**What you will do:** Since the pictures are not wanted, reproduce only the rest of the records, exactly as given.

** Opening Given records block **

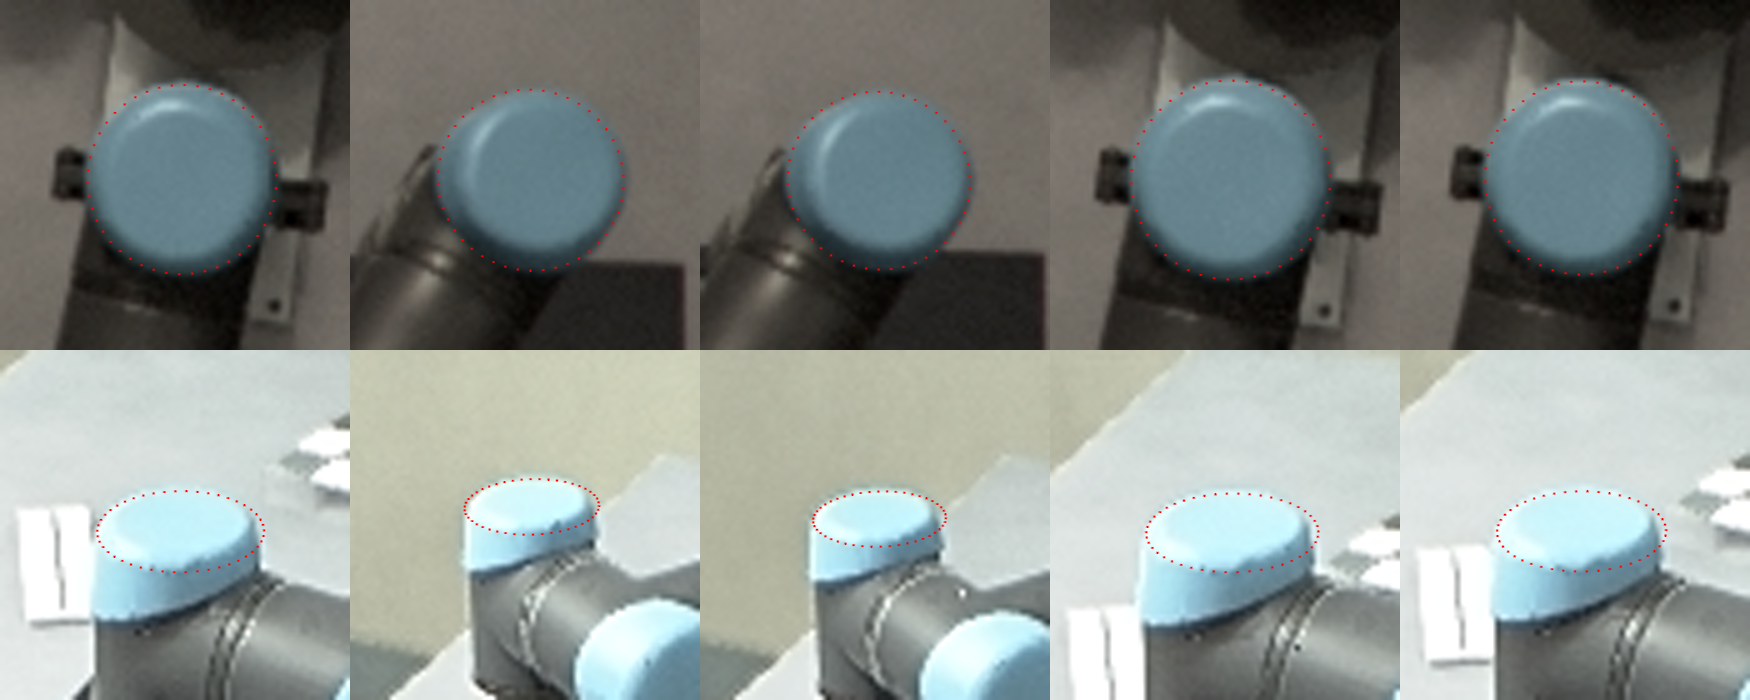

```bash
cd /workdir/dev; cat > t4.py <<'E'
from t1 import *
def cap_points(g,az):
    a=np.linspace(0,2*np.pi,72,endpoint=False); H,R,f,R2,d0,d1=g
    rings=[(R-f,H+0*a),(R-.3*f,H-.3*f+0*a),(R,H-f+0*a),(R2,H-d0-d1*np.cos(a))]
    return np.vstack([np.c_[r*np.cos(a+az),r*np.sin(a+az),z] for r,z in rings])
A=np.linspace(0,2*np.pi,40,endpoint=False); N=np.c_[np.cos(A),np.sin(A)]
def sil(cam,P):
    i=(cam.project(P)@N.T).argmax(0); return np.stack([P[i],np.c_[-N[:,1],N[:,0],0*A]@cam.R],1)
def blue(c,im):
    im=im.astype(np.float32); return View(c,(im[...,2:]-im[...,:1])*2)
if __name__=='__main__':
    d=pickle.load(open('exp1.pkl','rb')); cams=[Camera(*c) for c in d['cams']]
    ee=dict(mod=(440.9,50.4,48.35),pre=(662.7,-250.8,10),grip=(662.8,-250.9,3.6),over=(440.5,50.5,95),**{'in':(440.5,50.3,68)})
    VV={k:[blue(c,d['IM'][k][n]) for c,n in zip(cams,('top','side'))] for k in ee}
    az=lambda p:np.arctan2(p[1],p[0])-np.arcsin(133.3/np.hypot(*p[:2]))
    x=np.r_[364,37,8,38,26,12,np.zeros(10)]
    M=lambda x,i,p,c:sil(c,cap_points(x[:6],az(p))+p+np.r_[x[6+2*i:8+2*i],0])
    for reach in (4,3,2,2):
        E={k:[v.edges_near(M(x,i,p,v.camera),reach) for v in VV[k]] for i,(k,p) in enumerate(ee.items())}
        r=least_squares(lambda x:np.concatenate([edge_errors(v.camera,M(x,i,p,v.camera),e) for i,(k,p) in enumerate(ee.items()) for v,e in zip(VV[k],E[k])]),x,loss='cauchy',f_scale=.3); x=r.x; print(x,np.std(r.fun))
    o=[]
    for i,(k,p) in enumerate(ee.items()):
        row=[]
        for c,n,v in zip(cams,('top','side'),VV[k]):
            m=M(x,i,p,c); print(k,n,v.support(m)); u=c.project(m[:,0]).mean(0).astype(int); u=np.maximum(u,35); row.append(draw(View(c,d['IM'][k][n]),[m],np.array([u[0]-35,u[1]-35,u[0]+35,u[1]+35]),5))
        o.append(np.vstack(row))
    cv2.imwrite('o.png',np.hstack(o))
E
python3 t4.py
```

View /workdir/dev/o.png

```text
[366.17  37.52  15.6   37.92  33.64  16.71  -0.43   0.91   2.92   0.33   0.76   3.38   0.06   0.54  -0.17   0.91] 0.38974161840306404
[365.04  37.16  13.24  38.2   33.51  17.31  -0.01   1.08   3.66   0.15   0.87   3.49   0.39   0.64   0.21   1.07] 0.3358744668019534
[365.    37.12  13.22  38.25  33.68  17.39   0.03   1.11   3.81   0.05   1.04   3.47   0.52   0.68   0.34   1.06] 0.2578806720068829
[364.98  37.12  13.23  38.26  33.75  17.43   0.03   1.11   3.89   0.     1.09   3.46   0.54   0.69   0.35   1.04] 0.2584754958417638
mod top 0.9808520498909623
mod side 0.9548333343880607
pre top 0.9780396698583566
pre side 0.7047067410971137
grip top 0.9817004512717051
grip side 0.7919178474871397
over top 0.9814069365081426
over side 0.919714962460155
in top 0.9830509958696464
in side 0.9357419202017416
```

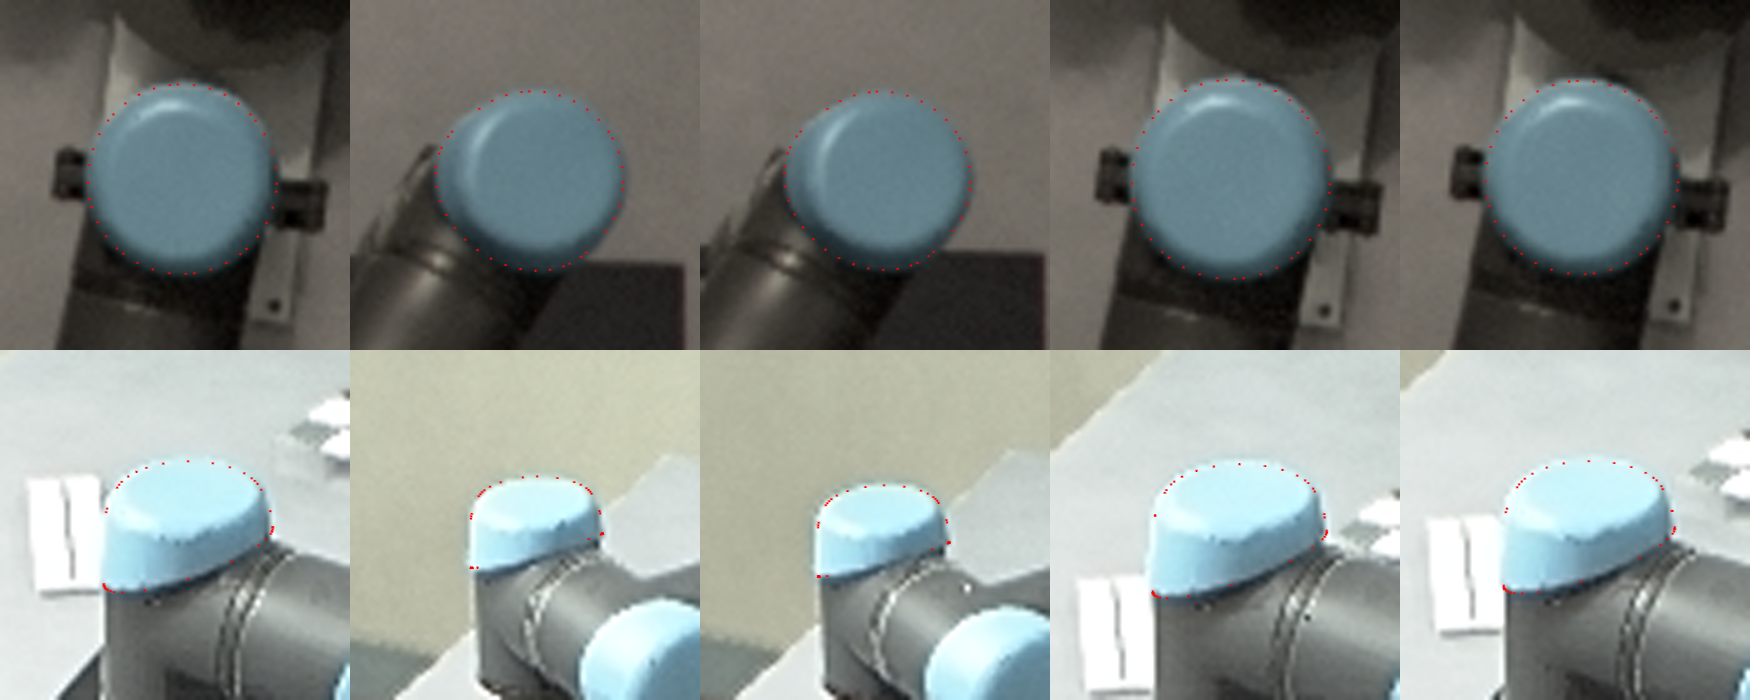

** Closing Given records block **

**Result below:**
```bash
cd /workdir/dev; cat > t4.py <<'E'
from t1 import *
def cap_points(g,az):
    a=np.linspace(0,2*np.pi,72,endpoint=False); H,R,f,R2,d0,d1=g
    rings=[(R-f,H+0*a),(R-.3*f,H-.3*f+0*a),(R,H-f+0*a),(R2,H-d0-d1*np.cos(a))]
    return np.vstack([np.c_[r*np.cos(a+az),r*np.sin(a+az),z] for r,z in rings])
A=np.linspace(0,2*np.pi,40,endpoint=False); N=np.c_[np.cos(A),np.sin(A)]
def sil(cam,P):
    i=(cam.project(P)@N.T).argmax(0); return np.stack([P[i],np.c_[-N[:,1],N[:,0],0*A]@cam.R],1)
def blue(c,im):
    im=im.astype(np.float32); return View(c,(im[...,2:]-im[...,:1])*2)
if __name__=='__main__':
    d=pickle.load(open('exp1.pkl','rb')); cams=[Camera(*c) for c in d['cams']]
    ee=dict(mod=(440.9,50.4,48.35),pre=(662.7,-250.8,10),grip=(662.8,-250.9,3.6),over=(440.5,50.5,95),**{'in':(440.5,50.3,68)})
    VV={k:[blue(c,d['IM'][k][n]) for c,n in zip(cams,('top','side'))] for k in ee}
    az=lambda p:np.arctan2(p[1],p[0])-np.arcsin(133.3/np.hypot(*p[:2]))
    x=np.r_[364,37,8,38,26,12,np.zeros(10)]
    M=lambda x,i,p,c:sil(c,cap_points(x[:6],az(p))+p+np.r_[x[6+2*i:8+2*i],0])
    for reach in (4,3,2,2):
        E={k:[v.edges_near(M(x,i,p,v.camera),reach) for v in VV[k]] for i,(k,p) in enumerate(ee.items())}
        r=least_squares(lambda x:np.concatenate([edge_errors(v.camera,M(x,i,p,v.camera),e) for i,(k,p) in enumerate(ee.items()) for v,e in zip(VV[k],E[k])]),x,loss='cauchy',f_scale=.3); x=r.x; print(x,np.std(r.fun))
    o=[]
    for i,(k,p) in enumerate(ee.items()):
        row=[]
        for c,n,v in zip(cams,('top','side'),VV[k]):
            m=M(x,i,p,c); print(k,n,v.support(m)); u=c.project(m[:,0]).mean(0).astype(int); u=np.maximum(u,35); row.append(draw(View(c,d['IM'][k][n]),[m],np.array([u[0]-35,u[1]-35,u[0]+35,u[1]+35]),5))
        o.append(np.vstack(row))
    cv2.imwrite('o.png',np.hstack(o))
E
python3 t4.py
```

View /workdir/dev/o.png

```text
[366.17  37.52  15.6   37.92  33.64  16.71  -0.43   0.91   2.92   0.33   0.76   3.38   0.06   0.54  -0.17   0.91] 0.38974161840306404
[365.04  37.16  13.24  38.2   33.51  17.31  -0.01   1.08   3.66   0.15   0.87   3.49   0.39   0.64   0.21   1.07] 0.3358744668019534
[365.    37.12  13.22  38.25  33.68  17.39   0.03   1.11   3.81   0.05   1.04   3.47   0.52   0.68   0.34   1.06] 0.2578806720068829
[364.98  37.12  13.23  38.26  33.75  17.43   0.03   1.11   3.89   0.     1.09   3.46   0.54   0.69   0.35   1.04] 0.2584754958417638
mod top 0.9808520498909623
mod side 0.9548333343880607
pre top 0.9780396698583566
pre side 0.7047067410971137
grip top 0.9817004512717051
grip side 0.7919178474871397
over top 0.9814069365081426
over side 0.919714962460155
in top 0.9830509958696464
in side 0.9357419202017416
```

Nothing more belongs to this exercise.